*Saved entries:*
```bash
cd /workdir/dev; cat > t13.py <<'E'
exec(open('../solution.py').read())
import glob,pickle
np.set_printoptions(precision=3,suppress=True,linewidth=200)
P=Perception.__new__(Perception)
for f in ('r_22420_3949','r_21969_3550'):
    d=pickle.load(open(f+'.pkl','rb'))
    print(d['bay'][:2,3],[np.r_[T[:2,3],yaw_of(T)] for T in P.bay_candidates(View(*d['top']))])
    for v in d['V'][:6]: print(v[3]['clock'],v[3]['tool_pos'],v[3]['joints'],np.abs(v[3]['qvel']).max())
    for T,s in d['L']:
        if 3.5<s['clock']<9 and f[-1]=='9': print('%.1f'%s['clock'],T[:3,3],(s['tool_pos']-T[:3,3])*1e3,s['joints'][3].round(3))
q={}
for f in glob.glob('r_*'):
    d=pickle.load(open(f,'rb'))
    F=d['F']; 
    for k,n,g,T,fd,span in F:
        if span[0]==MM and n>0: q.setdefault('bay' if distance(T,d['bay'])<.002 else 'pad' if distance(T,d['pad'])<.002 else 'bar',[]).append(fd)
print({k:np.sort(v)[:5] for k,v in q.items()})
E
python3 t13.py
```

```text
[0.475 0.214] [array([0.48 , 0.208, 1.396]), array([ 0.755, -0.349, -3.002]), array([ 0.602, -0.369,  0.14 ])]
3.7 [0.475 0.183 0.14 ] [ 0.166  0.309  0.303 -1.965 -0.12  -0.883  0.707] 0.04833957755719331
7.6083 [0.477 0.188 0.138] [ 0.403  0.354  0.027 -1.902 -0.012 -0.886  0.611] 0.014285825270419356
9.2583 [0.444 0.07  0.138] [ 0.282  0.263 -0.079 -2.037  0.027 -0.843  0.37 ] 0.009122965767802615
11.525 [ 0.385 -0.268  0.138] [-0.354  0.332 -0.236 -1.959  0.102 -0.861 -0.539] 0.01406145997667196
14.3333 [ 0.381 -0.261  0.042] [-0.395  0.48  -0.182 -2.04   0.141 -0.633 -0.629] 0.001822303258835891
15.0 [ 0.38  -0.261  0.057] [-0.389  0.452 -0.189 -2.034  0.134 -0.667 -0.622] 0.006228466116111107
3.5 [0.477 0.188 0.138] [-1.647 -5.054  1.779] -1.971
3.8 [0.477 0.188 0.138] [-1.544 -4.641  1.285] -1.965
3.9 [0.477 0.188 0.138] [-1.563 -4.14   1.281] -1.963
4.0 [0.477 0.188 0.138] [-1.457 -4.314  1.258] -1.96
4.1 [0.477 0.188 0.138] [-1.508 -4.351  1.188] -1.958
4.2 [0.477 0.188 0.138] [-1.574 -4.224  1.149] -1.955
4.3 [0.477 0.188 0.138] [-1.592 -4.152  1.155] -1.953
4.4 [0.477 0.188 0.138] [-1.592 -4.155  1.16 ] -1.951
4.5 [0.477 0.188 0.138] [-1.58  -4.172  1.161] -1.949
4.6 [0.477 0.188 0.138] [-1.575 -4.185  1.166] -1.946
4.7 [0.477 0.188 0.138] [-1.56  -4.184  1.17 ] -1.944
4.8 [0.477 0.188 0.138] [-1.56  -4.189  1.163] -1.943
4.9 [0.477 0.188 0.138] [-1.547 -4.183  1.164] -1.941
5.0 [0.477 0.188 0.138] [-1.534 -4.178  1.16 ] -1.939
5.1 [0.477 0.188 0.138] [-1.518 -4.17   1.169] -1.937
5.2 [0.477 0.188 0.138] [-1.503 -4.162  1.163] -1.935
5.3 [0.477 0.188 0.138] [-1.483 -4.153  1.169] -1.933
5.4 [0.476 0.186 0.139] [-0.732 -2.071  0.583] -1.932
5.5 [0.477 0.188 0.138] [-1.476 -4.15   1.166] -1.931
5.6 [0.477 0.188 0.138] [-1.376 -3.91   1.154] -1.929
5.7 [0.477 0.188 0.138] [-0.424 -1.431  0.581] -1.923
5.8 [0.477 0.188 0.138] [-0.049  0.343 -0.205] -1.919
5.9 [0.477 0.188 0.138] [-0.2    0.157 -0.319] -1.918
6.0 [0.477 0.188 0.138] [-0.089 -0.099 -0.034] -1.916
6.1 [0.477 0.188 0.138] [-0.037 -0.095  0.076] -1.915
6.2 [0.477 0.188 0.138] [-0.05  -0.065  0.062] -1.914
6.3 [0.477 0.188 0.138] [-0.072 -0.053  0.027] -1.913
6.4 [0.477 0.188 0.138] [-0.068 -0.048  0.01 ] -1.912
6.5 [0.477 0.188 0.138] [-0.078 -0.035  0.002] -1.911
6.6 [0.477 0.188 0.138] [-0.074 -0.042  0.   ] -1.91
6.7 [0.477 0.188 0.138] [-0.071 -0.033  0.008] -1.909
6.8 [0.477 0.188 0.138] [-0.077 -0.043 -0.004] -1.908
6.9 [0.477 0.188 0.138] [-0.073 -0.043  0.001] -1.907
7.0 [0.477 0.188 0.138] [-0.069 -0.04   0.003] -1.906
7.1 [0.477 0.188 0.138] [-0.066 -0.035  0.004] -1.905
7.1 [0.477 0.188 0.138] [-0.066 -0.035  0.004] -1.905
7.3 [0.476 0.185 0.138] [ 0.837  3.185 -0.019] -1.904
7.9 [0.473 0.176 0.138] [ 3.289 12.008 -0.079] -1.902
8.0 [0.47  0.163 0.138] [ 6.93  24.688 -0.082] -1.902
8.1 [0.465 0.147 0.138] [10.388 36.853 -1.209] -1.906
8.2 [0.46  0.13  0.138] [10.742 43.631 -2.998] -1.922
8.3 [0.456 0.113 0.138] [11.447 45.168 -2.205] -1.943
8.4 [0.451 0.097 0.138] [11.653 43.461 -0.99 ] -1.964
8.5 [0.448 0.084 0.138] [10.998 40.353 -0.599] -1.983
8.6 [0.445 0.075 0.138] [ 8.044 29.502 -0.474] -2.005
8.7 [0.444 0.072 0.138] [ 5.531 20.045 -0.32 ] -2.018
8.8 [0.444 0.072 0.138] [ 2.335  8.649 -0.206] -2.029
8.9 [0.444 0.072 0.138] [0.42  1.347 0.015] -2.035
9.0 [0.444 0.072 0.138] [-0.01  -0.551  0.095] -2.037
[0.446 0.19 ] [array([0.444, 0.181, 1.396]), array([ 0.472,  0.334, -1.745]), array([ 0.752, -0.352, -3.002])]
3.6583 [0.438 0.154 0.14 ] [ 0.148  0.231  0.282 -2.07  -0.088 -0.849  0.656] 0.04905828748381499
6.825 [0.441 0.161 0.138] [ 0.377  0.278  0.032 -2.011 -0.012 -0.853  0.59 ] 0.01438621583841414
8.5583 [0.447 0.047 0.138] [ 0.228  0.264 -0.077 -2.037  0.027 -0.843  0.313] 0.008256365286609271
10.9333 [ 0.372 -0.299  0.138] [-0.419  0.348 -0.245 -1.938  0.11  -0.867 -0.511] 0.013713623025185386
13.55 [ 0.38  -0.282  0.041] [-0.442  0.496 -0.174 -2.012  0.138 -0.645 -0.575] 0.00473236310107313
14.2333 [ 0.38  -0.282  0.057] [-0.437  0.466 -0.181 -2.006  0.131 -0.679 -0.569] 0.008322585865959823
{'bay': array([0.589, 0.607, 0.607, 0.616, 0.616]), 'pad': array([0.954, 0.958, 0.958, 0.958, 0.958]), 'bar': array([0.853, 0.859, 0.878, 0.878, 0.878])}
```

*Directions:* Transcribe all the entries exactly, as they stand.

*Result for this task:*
```bash
cd /workdir/dev; cat > t13.py <<'E'
exec(open('../solution.py').read())
import glob,pickle
np.set_printoptions(precision=3,suppress=True,linewidth=200)
P=Perception.__new__(Perception)
for f in ('r_22420_3949','r_21969_3550'):
    d=pickle.load(open(f+'.pkl','rb'))
    print(d['bay'][:2,3],[np.r_[T[:2,3],yaw_of(T)] for T in P.bay_candidates(View(*d['top']))])
    for v in d['V'][:6]: print(v[3]['clock'],v[3]['tool_pos'],v[3]['joints'],np.abs(v[3]['qvel']).max())
    for T,s in d['L']:
        if 3.5<s['clock']<9 and f[-1]=='9': print('%.1f'%s['clock'],T[:3,3],(s['tool_pos']-T[:3,3])*1e3,s['joints'][3].round(3))
q={}
for f in glob.glob('r_*'):
    d=pickle.load(open(f,'rb'))
    F=d['F']; 
    for k,n,g,T,fd,span in F:
        if span[0]==MM and n>0: q.setdefault('bay' if distance(T,d['bay'])<.002 else 'pad' if distance(T,d['pad'])<.002 else 'bar',[]).append(fd)
print({k:np.sort(v)[:5] for k,v in q.items()})
E
python3 t13.py
```

```text
[0.475 0.214] [array([0.48 , 0.208, 1.396]), array([ 0.755, -0.349, -3.002]), array([ 0.602, -0.369,  0.14 ])]
3.7 [0.475 0.183 0.14 ] [ 0.166  0.309  0.303 -1.965 -0.12  -0.883  0.707] 0.04833957755719331
7.6083 [0.477 0.188 0.138] [ 0.403  0.354  0.027 -1.902 -0.012 -0.886  0.611] 0.014285825270419356
9.2583 [0.444 0.07  0.138] [ 0.282  0.263 -0.079 -2.037  0.027 -0.843  0.37 ] 0.009122965767802615
11.525 [ 0.385 -0.268  0.138] [-0.354  0.332 -0.236 -1.959  0.102 -0.861 -0.539] 0.01406145997667196
14.3333 [ 0.381 -0.261  0.042] [-0.395  0.48  -0.182 -2.04   0.141 -0.633 -0.629] 0.001822303258835891
15.0 [ 0.38  -0.261  0.057] [-0.389  0.452 -0.189 -2.034  0.134 -0.667 -0.622] 0.006228466116111107
3.5 [0.477 0.188 0.138] [-1.647 -5.054  1.779] -1.971
3.8 [0.477 0.188 0.138] [-1.544 -4.641  1.285] -1.965
3.9 [0.477 0.188 0.138] [-1.563 -4.14   1.281] -1.963
4.0 [0.477 0.188 0.138] [-1.457 -4.314  1.258] -1.96
4.1 [0.477 0.188 0.138] [-1.508 -4.351  1.188] -1.958
4.2 [0.477 0.188 0.138] [-1.574 -4.224  1.149] -1.955
4.3 [0.477 0.188 0.138] [-1.592 -4.152  1.155] -1.953
4.4 [0.477 0.188 0.138] [-1.592 -4.155  1.16 ] -1.951
4.5 [0.477 0.188 0.138] [-1.58  -4.172  1.161] -1.949
4.6 [0.477 0.188 0.138] [-1.575 -4.185  1.166] -1.946
4.7 [0.477 0.188 0.138] [-1.56  -4.184  1.17 ] -1.944
4.8 [0.477 0.188 0.138] [-1.56  -4.189  1.163] -1.943
4.9 [0.477 0.188 0.138] [-1.547 -4.183  1.164] -1.941
5.0 [0.477 0.188 0.138] [-1.534 -4.178  1.16 ] -1.939
5.1 [0.477 0.188 0.138] [-1.518 -4.17   1.169] -1.937
5.2 [0.477 0.188 0.138] [-1.503 -4.162  1.163] -1.935
5.3 [0.477 0.188 0.138] [-1.483 -4.153  1.169] -1.933
5.4 [0.476 0.186 0.139] [-0.732 -2.071  0.583] -1.932
5.5 [0.477 0.188 0.138] [-1.476 -4.15   1.166] -1.931
5.6 [0.477 0.188 0.138] [-1.376 -3.91   1.154] -1.929
5.7 [0.477 0.188 0.138] [-0.424 -1.431  0.581] -1.923
5.8 [0.477 0.188 0.138] [-0.049  0.343 -0.205] -1.919
5.9 [0.477 0.188 0.138] [-0.2    0.157 -0.319] -1.918
6.0 [0.477 0.188 0.138] [-0.089 -0.099 -0.034] -1.916
6.1 [0.477 0.188 0.138] [-0.037 -0.095  0.076] -1.915
6.2 [0.477 0.188 0.138] [-0.05  -0.065  0.062] -1.914
6.3 [0.477 0.188 0.138] [-0.072 -0.053  0.027] -1.913
6.4 [0.477 0.188 0.138] [-0.068 -0.048  0.01 ] -1.912
6.5 [0.477 0.188 0.138] [-0.078 -0.035  0.002] -1.911
6.6 [0.477 0.188 0.138] [-0.074 -0.042  0.   ] -1.91
6.7 [0.477 0.188 0.138] [-0.071 -0.033  0.008] -1.909
6.8 [0.477 0.188 0.138] [-0.077 -0.043 -0.004] -1.908
6.9 [0.477 0.188 0.138] [-0.073 -0.043  0.001] -1.907
7.0 [0.477 0.188 0.138] [-0.069 -0.04   0.003] -1.906
7.1 [0.477 0.188 0.138] [-0.066 -0.035  0.004] -1.905
7.1 [0.477 0.188 0.138] [-0.066 -0.035  0.004] -1.905
7.3 [0.476 0.185 0.138] [ 0.837  3.185 -0.019] -1.904
7.9 [0.473 0.176 0.138] [ 3.289 12.008 -0.079] -1.902
8.0 [0.47  0.163 0.138] [ 6.93  24.688 -0.082] -1.902
8.1 [0.465 0.147 0.138] [10.388 36.853 -1.209] -1.906
8.2 [0.46  0.13  0.138] [10.742 43.631 -2.998] -1.922
8.3 [0.456 0.113 0.138] [11.447 45.168 -2.205] -1.943
8.4 [0.451 0.097 0.138] [11.653 43.461 -0.99 ] -1.964
8.5 [0.448 0.084 0.138] [10.998 40.353 -0.599] -1.983
8.6 [0.445 0.075 0.138] [ 8.044 29.502 -0.474] -2.005
8.7 [0.444 0.072 0.138] [ 5.531 20.045 -0.32 ] -2.018
8.8 [0.444 0.072 0.138] [ 2.335  8.649 -0.206] -2.029
8.9 [0.444 0.072 0.138] [0.42  1.347 0.015] -2.035
9.0 [0.444 0.072 0.138] [-0.01  -0.551  0.095] -2.037
[0.446 0.19 ] [array([0.444, 0.181, 1.396]), array([ 0.472,  0.334, -1.745]), array([ 0.752, -0.352, -3.002])]
3.6583 [0.438 0.154 0.14 ] [ 0.148  0.231  0.282 -2.07  -0.088 -0.849  0.656] 0.04905828748381499
6.825 [0.441 0.161 0.138] [ 0.377  0.278  0.032 -2.011 -0.012 -0.853  0.59 ] 0.01438621583841414
8.5583 [0.447 0.047 0.138] [ 0.228  0.264 -0.077 -2.037  0.027 -0.843  0.313] 0.008256365286609271
10.9333 [ 0.372 -0.299  0.138] [-0.419  0.348 -0.245 -1.938  0.11  -0.867 -0.511] 0.013713623025185386
13.55 [ 0.38  -0.282  0.041] [-0.442  0.496 -0.174 -2.012  0.138 -0.645 -0.575] 0.00473236310107313
14.2333 [ 0.38  -0.282  0.057] [-0.437  0.466 -0.181 -2.006  0.131 -0.679 -0.569] 0.008322585865959823
{'bay': array([0.589, 0.607, 0.607, 0.616, 0.616]), 'pad': array([0.954, 0.958, 0.958, 0.958, 0.958]), 'bar': array([0.853, 0.859, 0.878, 0.878, 0.878])}
```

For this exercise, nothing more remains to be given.